Gender ideology among ever-married women in Turkey: the pervasive strength of patriarchy?
Ilknur Yüksel-Kaptanoglu, Hacettepe University
Eva Bernhardt, Stockholm University
Despite the rapid and considerable changes in family structure in the 90 years since the establishment of the Turkish Republic, it has been argued that the Turkish family still in many ways retains its authoritarian patriarchal character. In this paper we aim to shed some light on the question whether Turkey of today can be characterized as a decidedly patriarchal society, by analyzing data on women's gender role attitudes from the 2008 Turkey Demographic and Health Survey (TDHS). The majority of the attitude items included seem to capture some dimension of 'male supremacy' or 'male dominance'. There is a distinct rural-urban dimension in the response pattern. In addition, there is a strong educational gradient, meaning that highly educated women generally express less traditional gender role attitudes. Parental literacy is also important, as is practice of religion.
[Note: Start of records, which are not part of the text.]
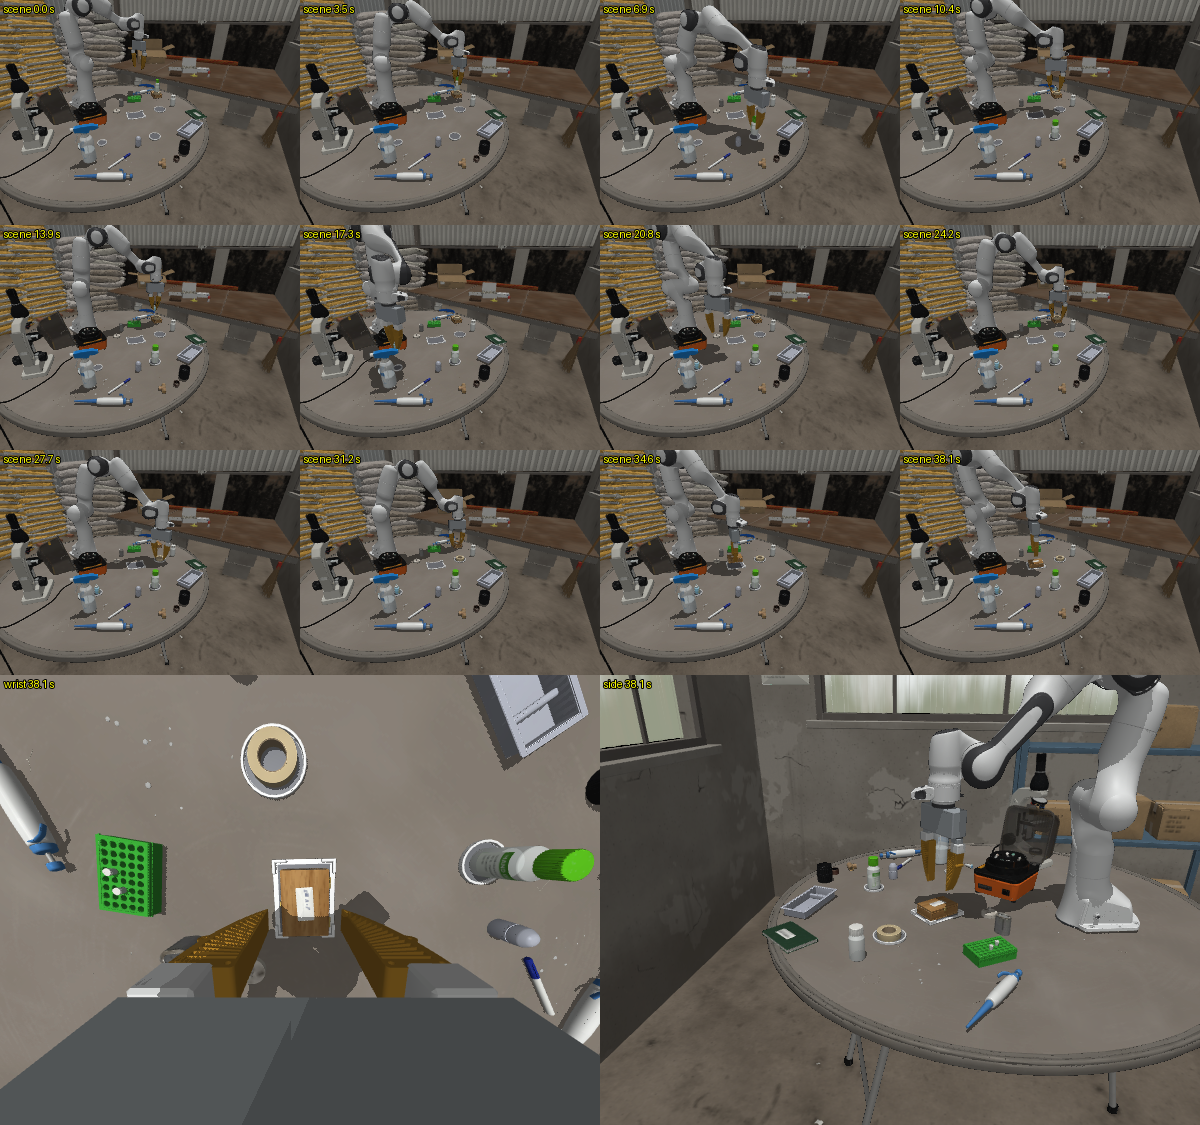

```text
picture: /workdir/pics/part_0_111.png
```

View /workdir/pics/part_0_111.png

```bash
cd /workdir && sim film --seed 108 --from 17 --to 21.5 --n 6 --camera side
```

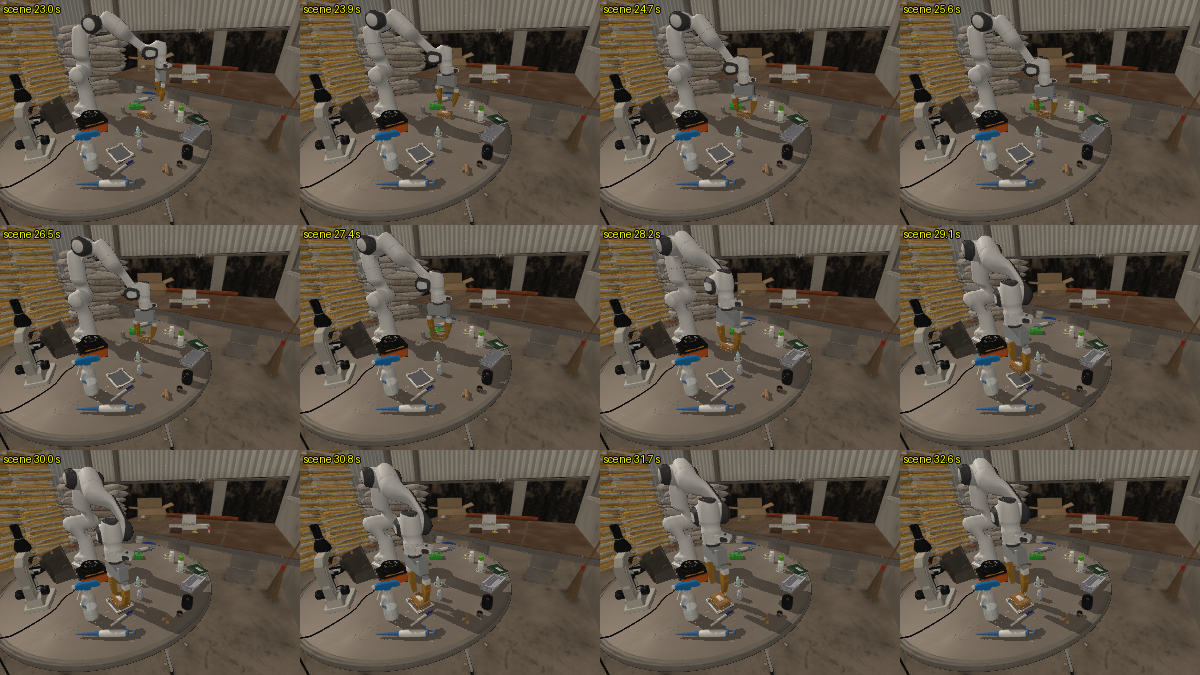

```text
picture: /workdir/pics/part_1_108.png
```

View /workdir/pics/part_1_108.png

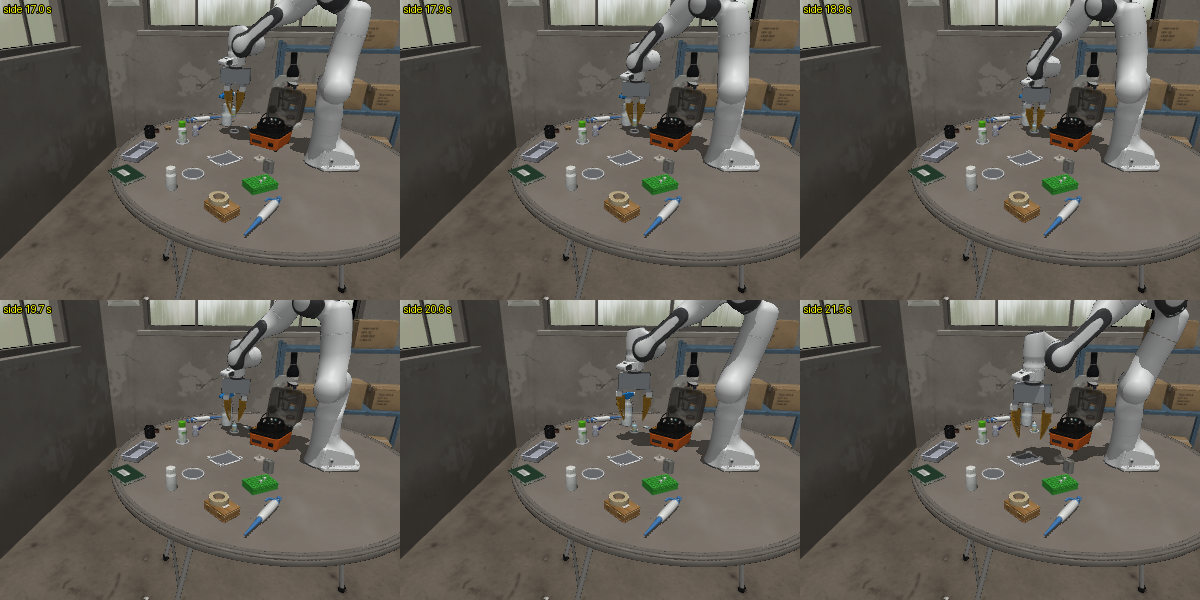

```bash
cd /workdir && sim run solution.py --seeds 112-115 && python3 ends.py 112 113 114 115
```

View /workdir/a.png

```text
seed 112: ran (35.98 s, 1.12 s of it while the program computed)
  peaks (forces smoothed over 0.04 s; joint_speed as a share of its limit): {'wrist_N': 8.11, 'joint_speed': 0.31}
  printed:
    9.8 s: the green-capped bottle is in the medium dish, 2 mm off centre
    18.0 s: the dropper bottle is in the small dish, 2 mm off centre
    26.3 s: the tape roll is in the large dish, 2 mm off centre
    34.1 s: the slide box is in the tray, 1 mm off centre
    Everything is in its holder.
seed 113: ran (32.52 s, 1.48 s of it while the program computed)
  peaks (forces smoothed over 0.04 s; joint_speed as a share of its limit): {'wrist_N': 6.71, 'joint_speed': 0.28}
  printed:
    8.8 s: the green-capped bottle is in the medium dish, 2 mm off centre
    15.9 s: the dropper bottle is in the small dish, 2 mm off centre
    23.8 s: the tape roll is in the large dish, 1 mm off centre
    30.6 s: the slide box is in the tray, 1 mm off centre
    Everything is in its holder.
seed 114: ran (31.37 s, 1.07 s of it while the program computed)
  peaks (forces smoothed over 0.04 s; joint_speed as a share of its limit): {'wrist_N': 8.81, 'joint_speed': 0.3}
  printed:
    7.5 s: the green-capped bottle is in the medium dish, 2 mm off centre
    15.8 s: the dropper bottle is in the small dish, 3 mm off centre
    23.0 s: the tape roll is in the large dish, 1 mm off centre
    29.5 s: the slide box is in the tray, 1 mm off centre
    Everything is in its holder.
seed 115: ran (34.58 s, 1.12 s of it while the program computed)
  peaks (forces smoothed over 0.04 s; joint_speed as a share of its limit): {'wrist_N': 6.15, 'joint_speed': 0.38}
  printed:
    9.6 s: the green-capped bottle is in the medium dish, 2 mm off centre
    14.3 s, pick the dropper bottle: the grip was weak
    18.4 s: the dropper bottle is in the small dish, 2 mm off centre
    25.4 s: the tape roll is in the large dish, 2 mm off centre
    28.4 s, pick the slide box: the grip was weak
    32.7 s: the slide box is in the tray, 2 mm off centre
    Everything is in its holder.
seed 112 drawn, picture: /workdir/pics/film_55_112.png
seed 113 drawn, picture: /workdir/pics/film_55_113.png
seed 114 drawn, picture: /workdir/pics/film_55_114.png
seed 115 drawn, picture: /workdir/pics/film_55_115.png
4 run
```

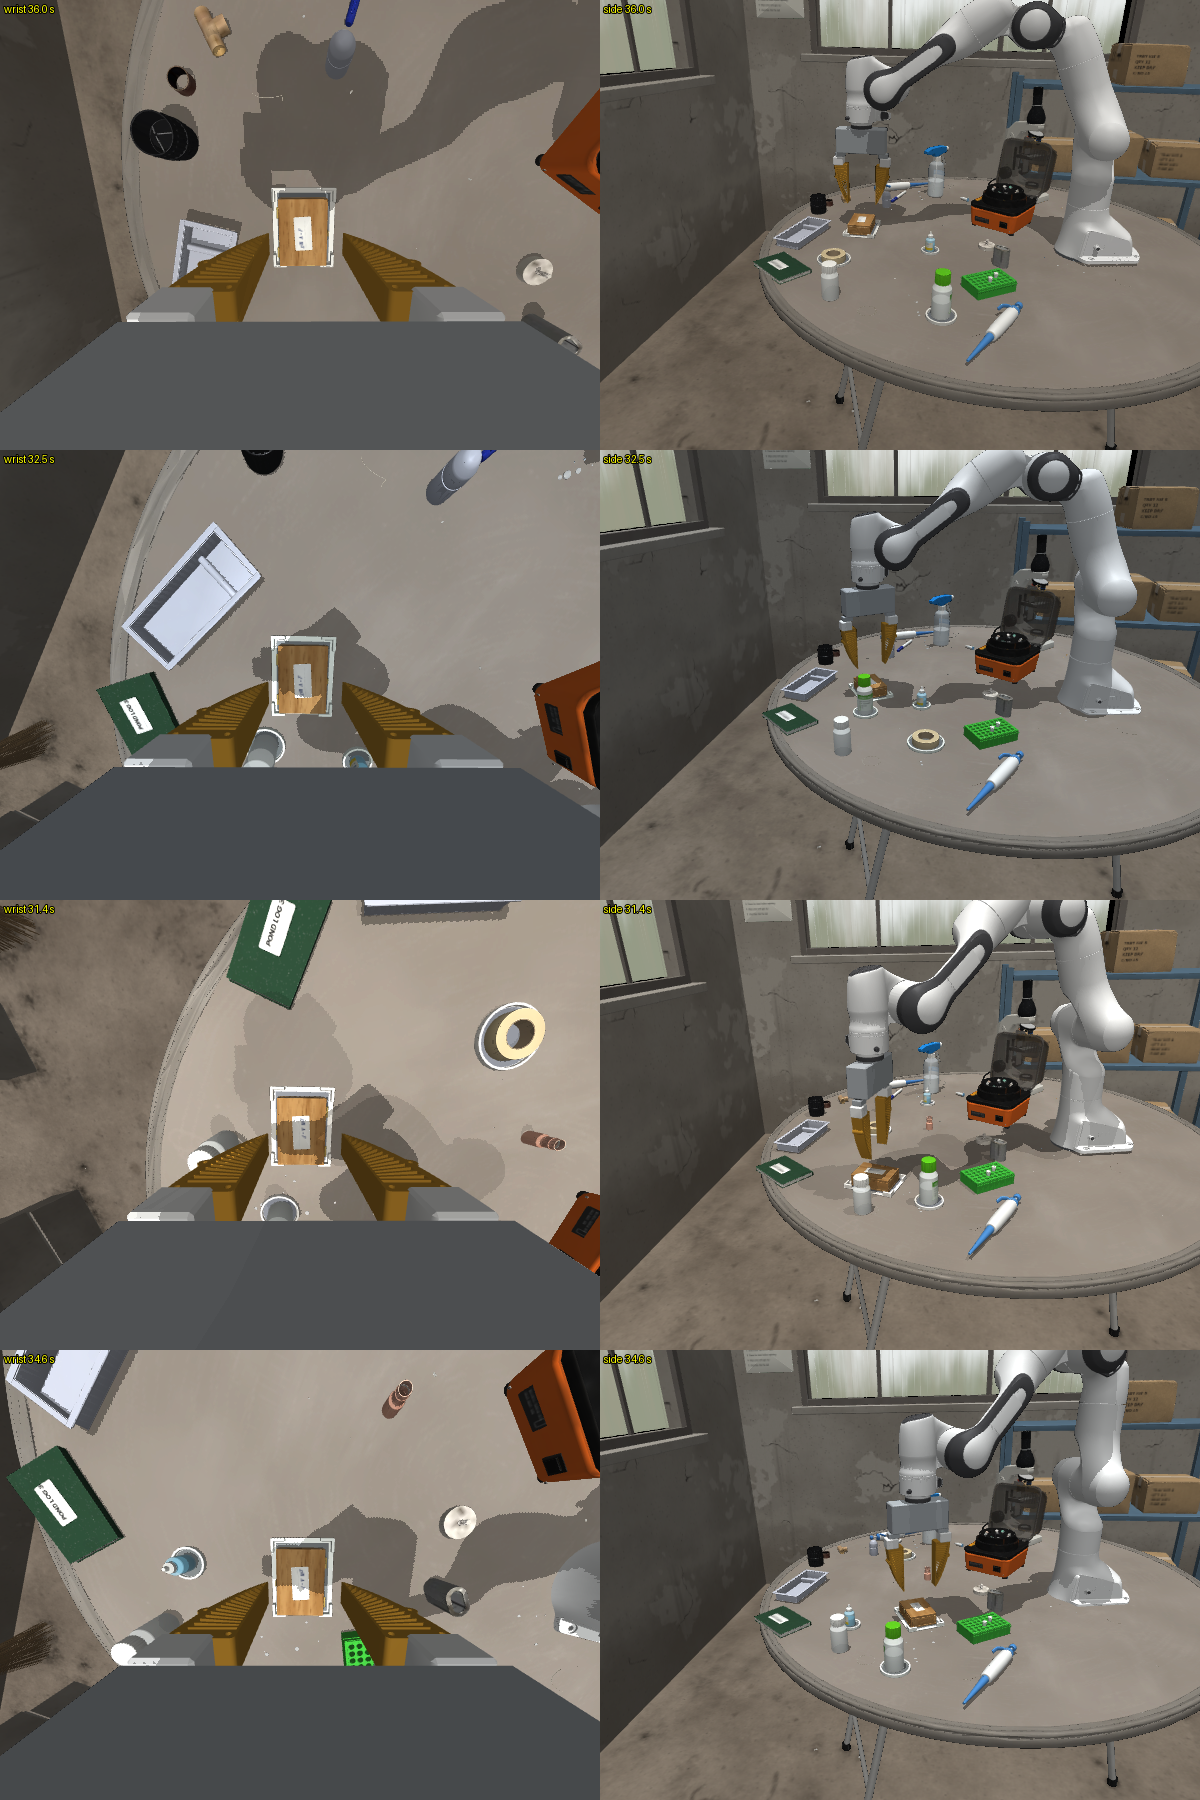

Performing factor analysis on the nine items capturing women's gender role attitudes, two factors were retained which we labeled male authority and female autonomy. We then divided the women into two groups according to their acceptance or non-acceptance of male authority and supporting female autonomy respectively: traditional, and non-traditional. Finally we ran logistic regression separately for attitudes to male authority and female autonomy, with the traditional group as the reference category. Women’s level of education and their religious practice work in opposite direction on attitudes to male authority and female autonomy. More education makes women more likely to hold non-traditional views (although for female autonomy this is true only for women with post-secondary education), while religious practice is associated with more traditional views, both regarding male authority and female autonomy. While we cannot say anything about trends over time, it would seem that acceptance of male authority is still relatively strong in Turkey. However, it seems to co-exist with considerable belief in female autonomy.